Both quantum mechanics and evolutionary theory are efforts to address complex causal relationships. In both instances, the available data does not appear to be compatible with the simplistic Newtonian form or model of causation. While both situations involve ‘hypothesis formulation problems’ the types of solutions adapted seem very different. Physicists in order to address the complexity associated with quantum mechanics accepted the new stochastic form of predictive hypothesis. Evolutionary biology, by contrast, apparently abandoned falsifiable predictive hypotheses and went with the highly modifiable, highly adaptive descriptive form of hypotheses.

Viewed from a distance, there might not appear to be a great deal of difference between a single descriptive ‘theory’ which is continually be modified to reflect new knowledge, and a series of testable, falsifiable, hypotheses that are proposed-tested-falsified-replaced. However, at least IMO, the falsify and replace approach is real science and the descriptive theory approach is not.

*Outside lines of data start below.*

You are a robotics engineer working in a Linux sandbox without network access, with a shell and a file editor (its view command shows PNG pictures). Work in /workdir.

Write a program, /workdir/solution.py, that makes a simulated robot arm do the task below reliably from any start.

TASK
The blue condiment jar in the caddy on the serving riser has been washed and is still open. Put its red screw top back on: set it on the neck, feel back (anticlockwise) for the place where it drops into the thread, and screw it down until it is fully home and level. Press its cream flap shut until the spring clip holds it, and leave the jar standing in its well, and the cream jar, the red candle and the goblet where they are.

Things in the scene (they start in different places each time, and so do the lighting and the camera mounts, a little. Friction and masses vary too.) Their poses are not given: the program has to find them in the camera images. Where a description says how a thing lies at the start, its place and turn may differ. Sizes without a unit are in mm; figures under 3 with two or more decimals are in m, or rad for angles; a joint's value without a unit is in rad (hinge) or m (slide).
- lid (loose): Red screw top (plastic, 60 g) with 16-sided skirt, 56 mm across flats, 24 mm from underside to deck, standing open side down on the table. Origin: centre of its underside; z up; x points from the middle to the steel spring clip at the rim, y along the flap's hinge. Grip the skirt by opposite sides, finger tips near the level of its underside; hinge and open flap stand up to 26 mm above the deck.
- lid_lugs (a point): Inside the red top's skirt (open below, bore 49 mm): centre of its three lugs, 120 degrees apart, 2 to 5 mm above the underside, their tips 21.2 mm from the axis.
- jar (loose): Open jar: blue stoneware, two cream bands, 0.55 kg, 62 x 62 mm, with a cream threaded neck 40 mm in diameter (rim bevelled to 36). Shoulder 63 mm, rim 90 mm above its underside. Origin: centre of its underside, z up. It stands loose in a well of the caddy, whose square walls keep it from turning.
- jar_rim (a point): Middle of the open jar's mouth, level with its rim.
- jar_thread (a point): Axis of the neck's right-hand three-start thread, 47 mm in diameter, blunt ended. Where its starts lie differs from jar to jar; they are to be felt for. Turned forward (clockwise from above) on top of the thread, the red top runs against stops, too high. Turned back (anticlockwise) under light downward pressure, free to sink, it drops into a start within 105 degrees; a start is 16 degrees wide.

At the very least, John Davison has demonstrated that it is possible to formulate and explicitly express testable, falsifiable, predictive hypotheses addressing the subject of speciation. The semi-meiotic is not the only speciation hypothesis that could be formulated that would satisfy the ‘explicitly expressed, testable, falsifiable predictive hypotheses’ criteria. Where are the ‘Darwinian hypotheses’ that fit these requirements?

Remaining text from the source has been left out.